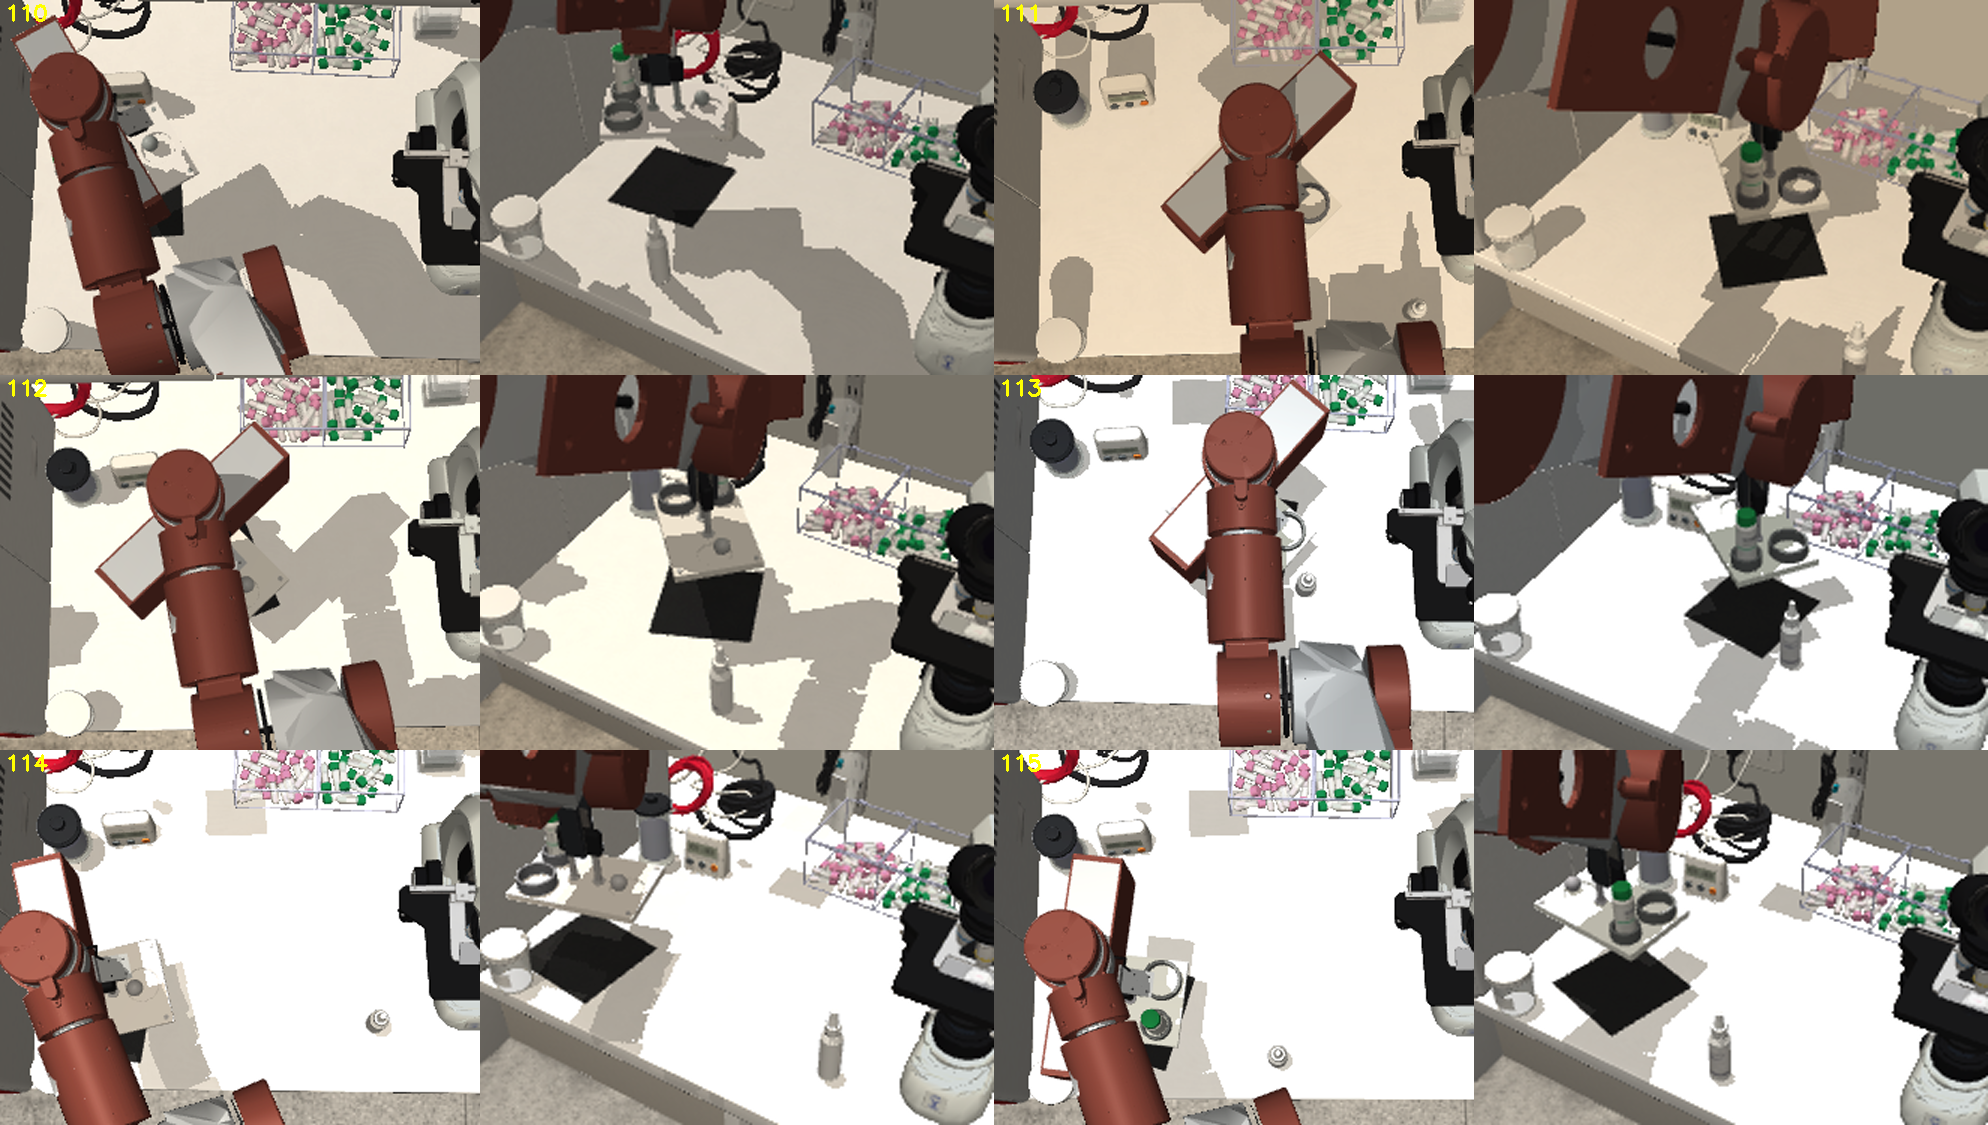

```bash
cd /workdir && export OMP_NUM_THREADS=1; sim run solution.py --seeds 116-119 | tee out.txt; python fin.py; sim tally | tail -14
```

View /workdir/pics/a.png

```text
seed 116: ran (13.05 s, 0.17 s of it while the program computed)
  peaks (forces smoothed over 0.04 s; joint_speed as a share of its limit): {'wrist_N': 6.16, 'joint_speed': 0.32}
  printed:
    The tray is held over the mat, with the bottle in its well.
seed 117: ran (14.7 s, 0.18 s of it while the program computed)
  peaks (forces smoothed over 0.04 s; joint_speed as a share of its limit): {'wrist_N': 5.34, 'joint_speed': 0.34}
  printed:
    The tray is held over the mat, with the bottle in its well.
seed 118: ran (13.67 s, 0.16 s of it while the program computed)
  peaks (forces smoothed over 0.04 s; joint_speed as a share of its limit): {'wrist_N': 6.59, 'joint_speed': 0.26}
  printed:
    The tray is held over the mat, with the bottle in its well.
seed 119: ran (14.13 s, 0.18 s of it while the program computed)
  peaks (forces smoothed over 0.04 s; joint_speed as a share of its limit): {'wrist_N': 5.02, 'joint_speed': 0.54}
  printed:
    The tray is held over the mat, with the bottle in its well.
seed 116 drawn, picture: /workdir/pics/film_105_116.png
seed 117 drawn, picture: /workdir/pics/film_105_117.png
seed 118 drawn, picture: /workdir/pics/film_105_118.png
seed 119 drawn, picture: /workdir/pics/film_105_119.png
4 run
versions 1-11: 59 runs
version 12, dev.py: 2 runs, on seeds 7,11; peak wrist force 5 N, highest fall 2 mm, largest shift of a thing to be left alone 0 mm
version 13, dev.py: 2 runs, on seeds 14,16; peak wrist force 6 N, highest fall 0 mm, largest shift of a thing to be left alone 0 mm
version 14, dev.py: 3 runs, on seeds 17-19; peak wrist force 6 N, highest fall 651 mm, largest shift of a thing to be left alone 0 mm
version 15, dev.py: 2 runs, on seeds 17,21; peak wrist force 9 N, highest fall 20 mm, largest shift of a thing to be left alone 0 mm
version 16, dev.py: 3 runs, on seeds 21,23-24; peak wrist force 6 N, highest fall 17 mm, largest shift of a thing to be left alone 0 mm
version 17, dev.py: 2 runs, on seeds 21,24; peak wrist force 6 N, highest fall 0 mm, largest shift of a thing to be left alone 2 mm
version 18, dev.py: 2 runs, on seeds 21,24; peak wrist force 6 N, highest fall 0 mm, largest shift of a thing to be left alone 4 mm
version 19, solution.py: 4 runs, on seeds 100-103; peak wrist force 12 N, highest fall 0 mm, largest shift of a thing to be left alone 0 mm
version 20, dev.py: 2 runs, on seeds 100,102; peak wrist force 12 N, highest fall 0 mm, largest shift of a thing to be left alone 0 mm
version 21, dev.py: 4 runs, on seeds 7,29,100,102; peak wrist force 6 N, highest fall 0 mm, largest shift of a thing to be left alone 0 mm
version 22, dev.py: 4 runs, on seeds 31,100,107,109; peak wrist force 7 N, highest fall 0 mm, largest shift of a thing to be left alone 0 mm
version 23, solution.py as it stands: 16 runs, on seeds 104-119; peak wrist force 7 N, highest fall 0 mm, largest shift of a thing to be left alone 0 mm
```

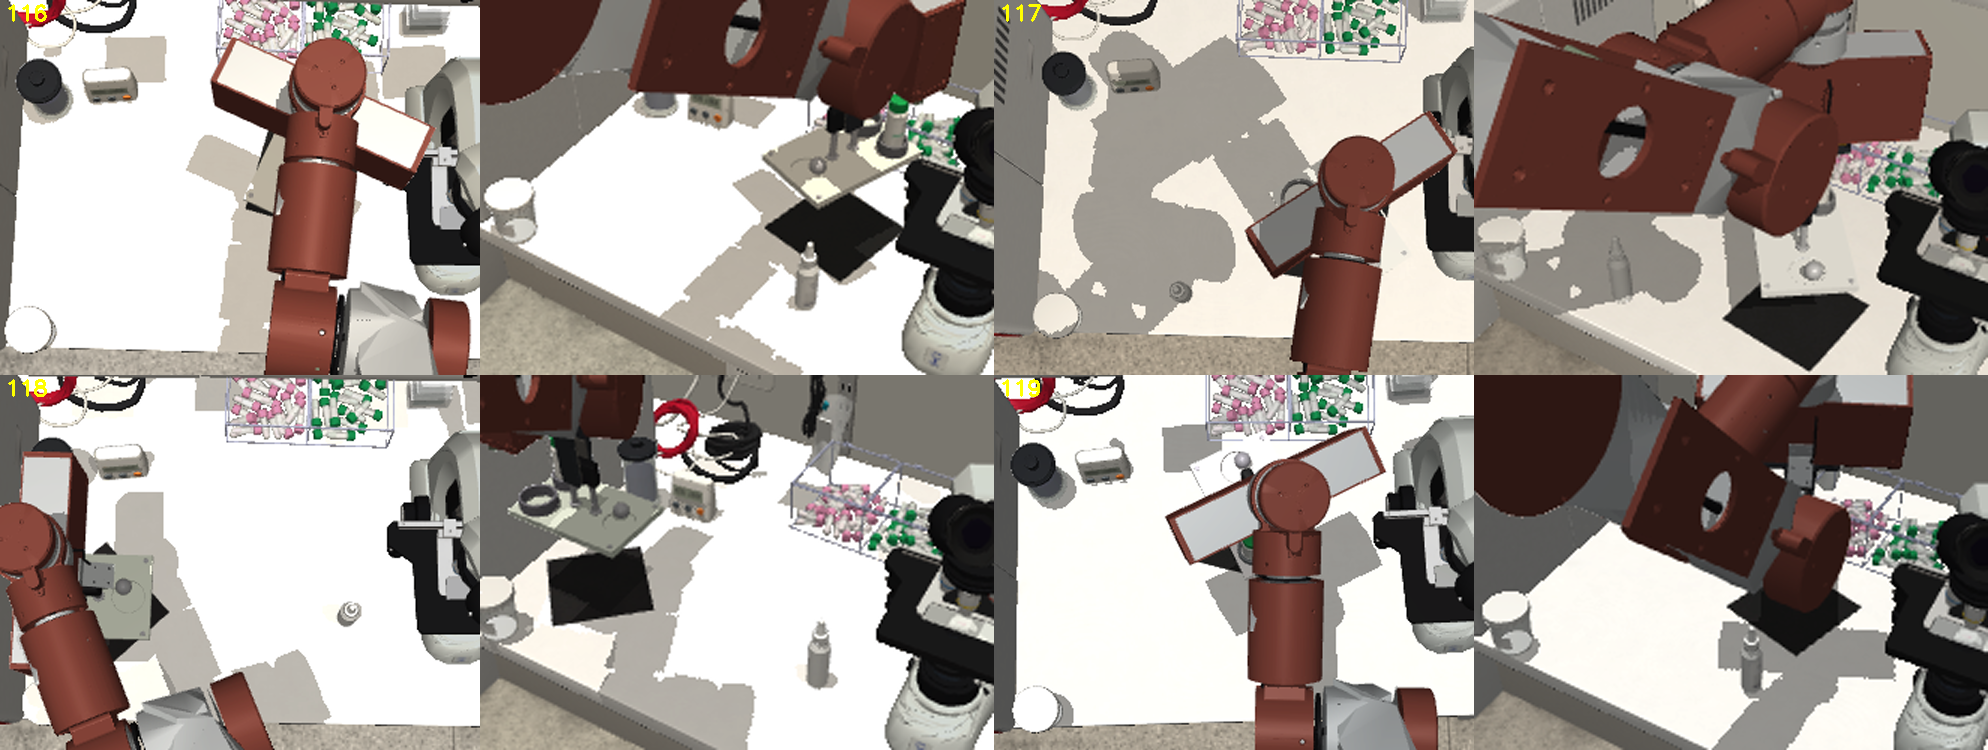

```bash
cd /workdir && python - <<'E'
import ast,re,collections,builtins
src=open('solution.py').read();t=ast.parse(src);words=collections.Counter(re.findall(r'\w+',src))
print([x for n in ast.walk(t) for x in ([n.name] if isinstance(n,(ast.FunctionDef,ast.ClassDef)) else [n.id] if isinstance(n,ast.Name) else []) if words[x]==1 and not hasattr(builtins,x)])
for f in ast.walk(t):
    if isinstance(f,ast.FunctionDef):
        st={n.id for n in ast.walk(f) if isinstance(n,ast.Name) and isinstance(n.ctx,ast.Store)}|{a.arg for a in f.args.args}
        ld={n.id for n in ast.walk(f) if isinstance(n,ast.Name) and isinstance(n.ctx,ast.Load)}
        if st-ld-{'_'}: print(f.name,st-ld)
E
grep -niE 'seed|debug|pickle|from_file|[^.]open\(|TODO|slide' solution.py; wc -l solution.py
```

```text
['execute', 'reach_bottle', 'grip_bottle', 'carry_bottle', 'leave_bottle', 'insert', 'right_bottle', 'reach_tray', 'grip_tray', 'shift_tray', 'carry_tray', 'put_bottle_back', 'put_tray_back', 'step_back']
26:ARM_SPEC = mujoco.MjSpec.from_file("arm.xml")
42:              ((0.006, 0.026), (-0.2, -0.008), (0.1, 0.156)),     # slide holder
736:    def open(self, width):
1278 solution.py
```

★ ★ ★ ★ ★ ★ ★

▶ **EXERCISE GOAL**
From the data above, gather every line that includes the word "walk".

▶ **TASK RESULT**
print([x for n in ast.walk(t) for x in ([n.name] if isinstance(n,(ast.FunctionDef,ast.ClassDef)) else [n.id] if isinstance(n,ast.Name) else []) if words[x]==1 and not hasattr(builtins,x)])
for f in ast.walk(t):
        st={n.id for n in ast.walk(f) if isinstance(n,ast.Name) and isinstance(n.ctx,ast.Store)}|{a.arg for a in f.args.args}
        ld={n.id for n in ast.walk(f) if isinstance(n,ast.Name) and isinstance(n.ctx,ast.Load)}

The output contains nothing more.